Public Advocate Jumaane Williams called the opening “a long overdue step toward aligning our justice system with basic human dignity,” saying people on Rikers with serious health conditions have had to endure “hours-long transfers just to access routine care.” Moving specialty care directly into a hospital setting eliminates that transfer burden entirely for the detainees who need it most.

The total jail population at Rikers Island surpassed 7,000 in March 2025, further straining the deteriorating prison. The surge in population since the pandemic has created ongoing tension between the stated goal of closure and the practical reality of a system under pressure.

A Project Seven Years in the Making

The project was first unveiled in 2019 with a planned 2022 opening, fell years behind schedule, and has now spanned three mayoral administrations. Construction records indicate the delays were driven in part by repeated requests from jail officials to modify the design to better protect correction officers.

The 104-bed Department of Correction unit nearly doubled in cost, with its price tag climbing from $130 million to $241 million. That works out to more than $2 million per bed — a figure that reflects both the complexity of building a medical facility inside a historic hospital campus and the cost of years of delayed construction.

The project was substantially completed in January 2025 but did not open for 14 months. Staffing was the final obstacle: the Department of Correction needed to hire roughly 130 to 140 positions to operate the facility as a standalone unit. Mamdani revealed that more than 400 applications were submitted for those positions — a signal that corrections officers are interested in working in the new therapeutic environment.

What Closes as Bellevue Opens

The Bellevue unit’s opening triggers a significant change on Rikers itself. The mayor said roughly 100 incarcerated people would begin moving into the Bellevue unit on Wednesday, a shift he said would allow the city to close the North Infirmary Command on Rikers and transfer it to the Department of Citywide Administrative Services in June.

The infirmary on Rikers Island — a converted garage once used to repair Department of Correction vehicles — is set to close after decades in operation. The North Infirmary Command, built in 1932, is the oldest medical facility on the island. Its closure ends a chapter of jail medicine that was defined by its physical limitations as much as by its institutional failures.

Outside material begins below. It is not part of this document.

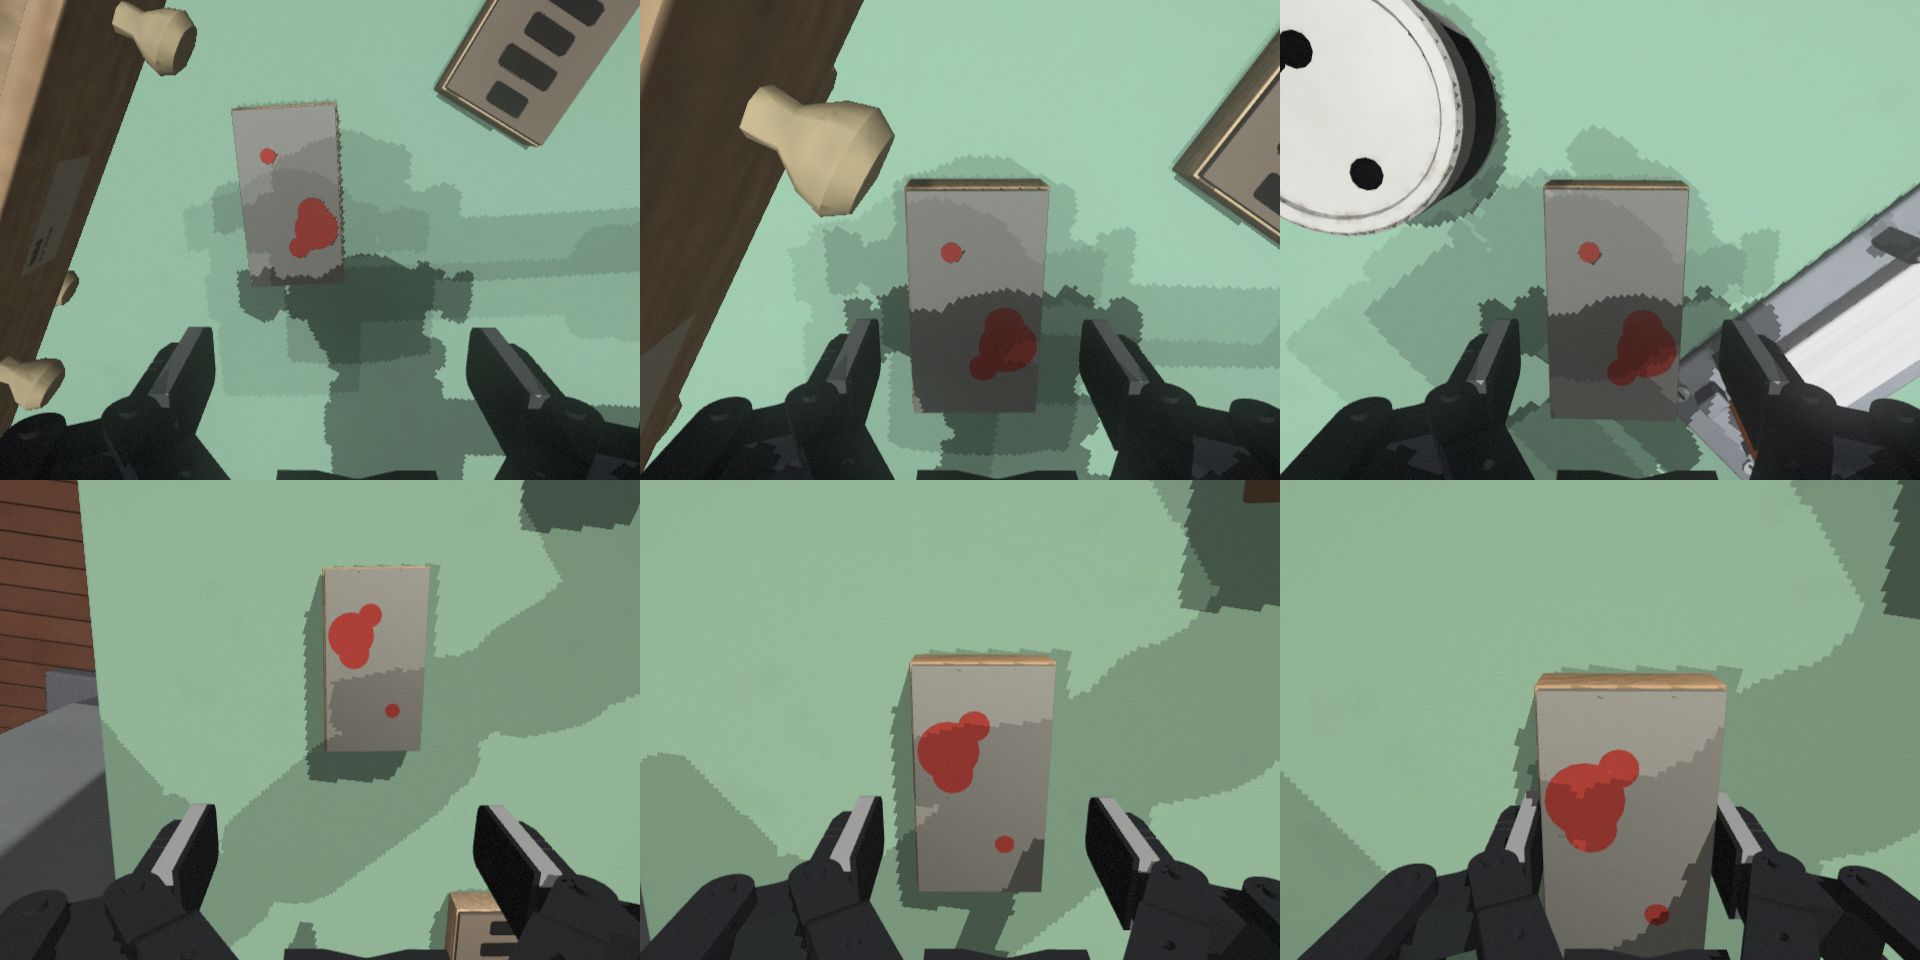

The Mamdani administration will also open additional Outposted Therapeutic Housing Units at NYC Health + Hospitals/Woodhull and North Central Bronx, with 144 and 92 beds respectively. Those sites will primarily serve patients with significant mental health needs, further expanding access to care and advancing the city’s plan to close Rikers Island.

The 2027 Deadline and What It Means

Mamdani was direct about the gap between where the city is and where it needs to be. He acknowledged how far the city remains from the original timetable for shutting Rikers, saying the previous administration’s inaction has made the 2027 deadline “practically impossible” to meet and that fulfilling the city council’s 2019 vote would require “a whole of government approach.”

The legal deadline of August 31, 2027 was set by the city council when it approved the borough-based jail plan — a system that would replace Rikers with four smaller facilities, one in each of the four most populous boroughs. That plan has faced its own delays, cost increases, and community opposition. The Bellevue unit does not resolve those challenges, but it demonstrates a model of decarceration that city officials can point to as functional and operational.

The Bellevue site represents a fundamental shift in how New York City delivers care to incarcerated people — moving away from a system defined by delays toward one rooted in dignity, access and prevention, according to the administration’s press release. Whether that shift can scale fast enough to meet an August 2027 deadline remains the central question for everyone watching.

Disclaimer: This article is for informational purposes only. Medical and legal information referenced reflects publicly available government announcements and news reporting.